Tracking the Techie

If you work in web marketing there are some people who hate you. They hate you with a passion that's bordering on the fanatical, especially if you're involved in web metrics. 

The reason they hate you is that you count unique visitors. 

They also hate you for presenting ads online.

These people will do everything they can to avoid being counted. Some of them will also try to make your count of other people inaccurate.

These people are your techies. They are your web site administrators, your UNIX gurus, your online programmers, your IT support staff.

If you sell or market IT products, or analyze that audience, you've got a fight on your hands.

This article is about how these people are fighting you.

Background

Last month, I wrote an article that discussed different ways of identifying unique visitors. It attracted a great deal of feedback, including the creation of a forum in slashdot.org, which is the ultimate tech/geek site. Much of that feedback came from people explaining how they avoid being tracked. It revealed a mind-set, and a community, actively involved in the prevention of web tracking.

Throughout this month's column, I'll share some choice quotes, with names omitted to protect privacy:

"I'm tired of all these marketing bullshit artists trying to track my every page view and metric on what I do at their site."

"I'm no privacy nut, but I wouldn't stand for being tracked as I walk around all day; I've no great desire to accept it as I walk around the 'net either."

The mindset

Before I describe the techniques people are using to evade detection, I want to look at the mindset of these people.

First, it's important to understand these are not average web users. You need to know your online technology to apply evasion techniques. These people are in the know about the web and how it works. I've no way of knowing how many there are, but anyone working on open source software, which drives the internet, will have the skills required. There are over a million developers working on open source in the USA alone (source: Evans Data, Feb 2004).

There are two drivers to their opposition to web tracking -- poor advertising practice, and a misunderstanding of tracking. 

Advertising is evil

Online advertising is often horrible. Pop-ups are intrusive -- how is positioning an ad so that I can't read my page supposed to endear your product to me? You obviously don't care about me: you just want my money. Banner advertising is, in my view, never worthwhile -- ever. Trying to distract me with banners that have no relevance to what I'm doing only teaches me how to develop tunnel vision.

"If you want us to view your ads, make your content worth our time, and more importantly, make your ads worth viewing, unobtrusive, and not an annoying flashing noisy mess."

I've never encountered anyone objecting to Google Ads. The point about delivering search-triggered ads is relevancy. If you're presenting relevant information at a relevant time without getting in the way, no one objects.

Poor online advertising has led to the mind-set that all online advertising is bad.

"I've made it a rule to *never, ever * click on *any* ad. Period. If I really, really, want the xyz gizmo, from abc Corp., I will visit the MFGR's site directly, or a known retailer of their products."

Web metrics = spying

"Maybe if we can generate enough noise these morons will stop trying to come up with more useless ways to invade our privacy and track our every online move."

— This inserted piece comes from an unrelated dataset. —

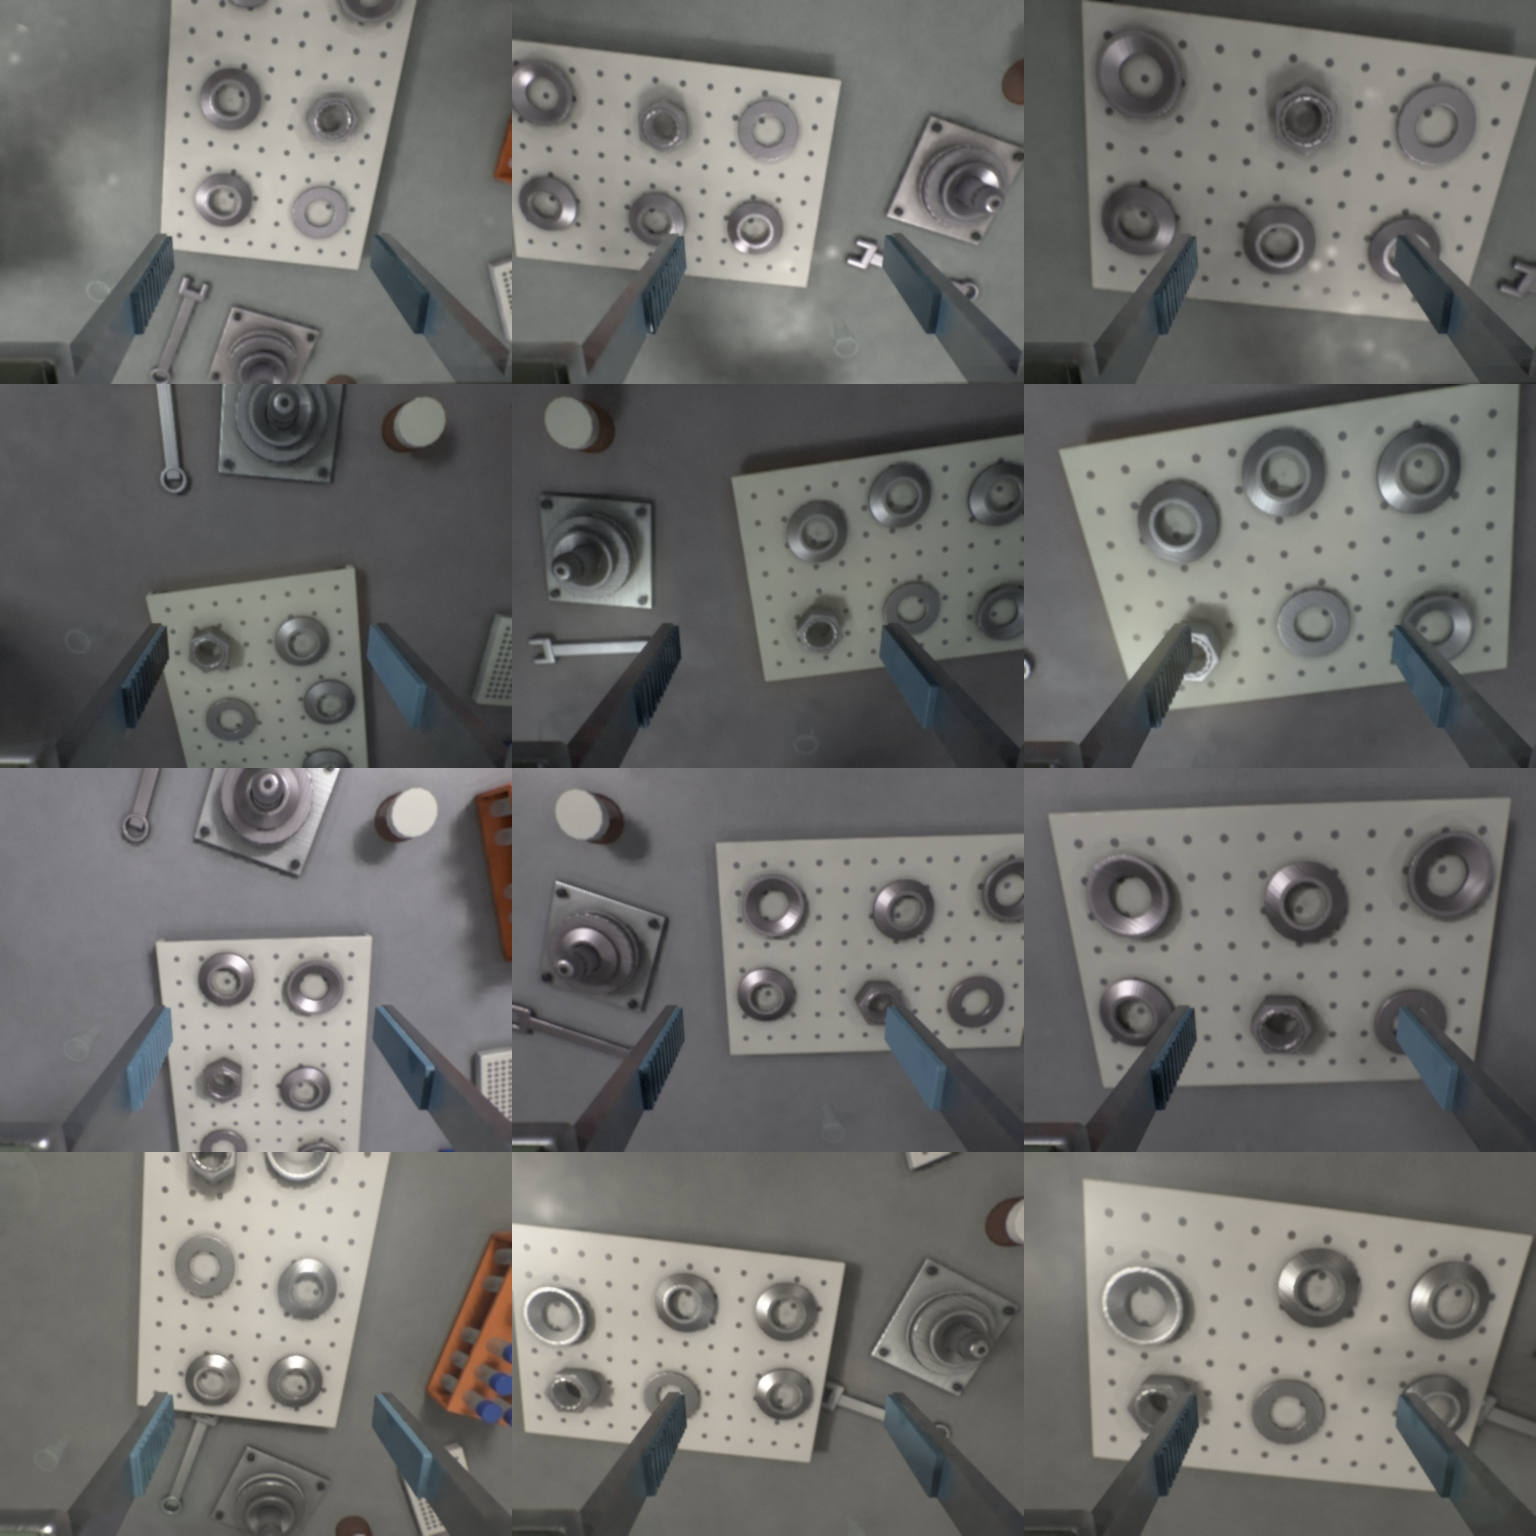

Some companies have lied about their privacy practices and sold data they promised they wouldn't. Other companies invisibly track user movements between sites so that they can profile the user and sell the data. Making money out of lying is called fraud and it's obviously immoral. Profiling people without their knowledge or permission is also immoral. Any time you secretly do something to someone that they would object to if they knew about it, you're committing an immoral act. People value their anonymity online. They don't want it taken away without their knowledge and consent.

Counting unique visitors on your site does not involve identifying someone. However, anti-metrics people don't make that distinction.

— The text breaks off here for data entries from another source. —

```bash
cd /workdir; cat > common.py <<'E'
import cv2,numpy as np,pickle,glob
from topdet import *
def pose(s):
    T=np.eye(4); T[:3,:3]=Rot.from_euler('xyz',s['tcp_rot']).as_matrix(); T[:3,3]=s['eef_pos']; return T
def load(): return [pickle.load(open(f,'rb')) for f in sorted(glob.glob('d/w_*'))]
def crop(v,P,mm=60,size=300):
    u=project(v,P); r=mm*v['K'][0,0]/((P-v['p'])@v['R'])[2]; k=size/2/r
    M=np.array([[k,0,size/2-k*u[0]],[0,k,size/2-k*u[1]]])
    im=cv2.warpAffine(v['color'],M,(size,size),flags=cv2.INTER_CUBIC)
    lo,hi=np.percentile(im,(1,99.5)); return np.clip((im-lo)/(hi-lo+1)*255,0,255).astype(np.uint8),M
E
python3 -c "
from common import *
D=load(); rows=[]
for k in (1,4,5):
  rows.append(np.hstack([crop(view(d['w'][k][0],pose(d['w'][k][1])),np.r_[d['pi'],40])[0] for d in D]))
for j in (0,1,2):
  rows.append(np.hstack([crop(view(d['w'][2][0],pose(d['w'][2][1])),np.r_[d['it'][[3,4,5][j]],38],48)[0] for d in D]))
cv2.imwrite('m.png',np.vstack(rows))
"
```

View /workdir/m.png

"The only thing gained by uniquely identifying users outside of financial transactions is the opportunity to violate their privacy."

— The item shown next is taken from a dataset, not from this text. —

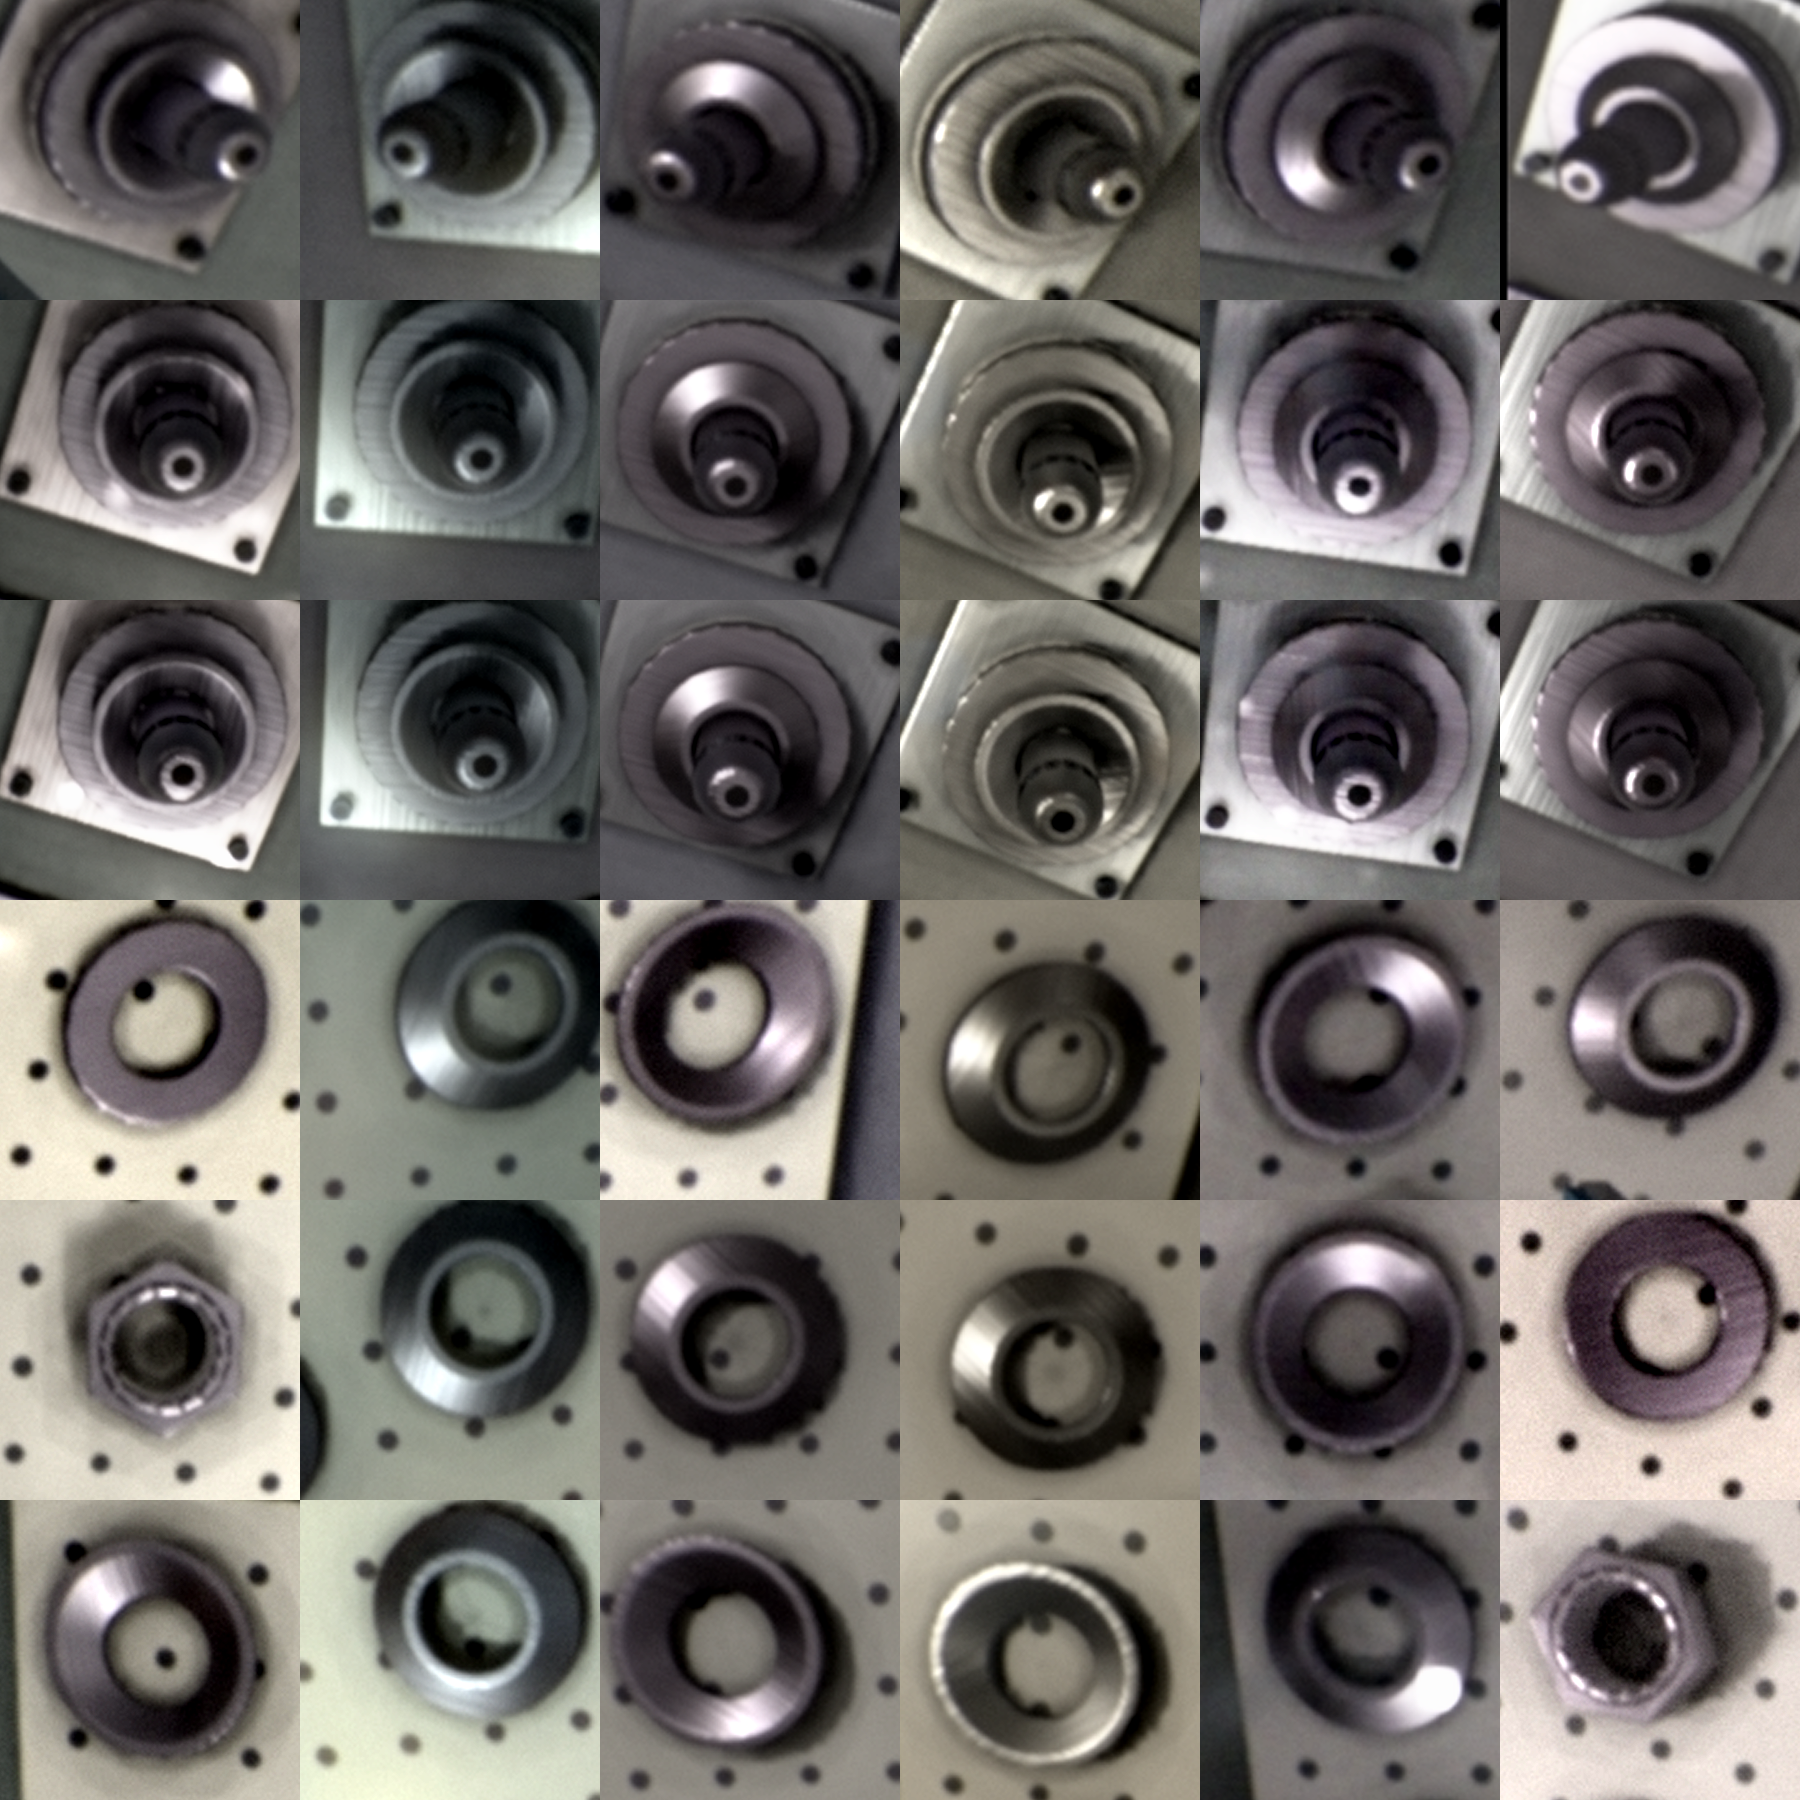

Note that our friend here treated "unique users" and "uniquely identifying users" as the same thing. Identifying unique users simply means being able to tell that two visits came from different people. Nothing about this implies knowing who those people were. However, understanding the difference requires some knowledge of metrics definitions.

Here, unscrupulous web metrics practices have combined with a lack of understanding: the result is a condemnation of the entire industry.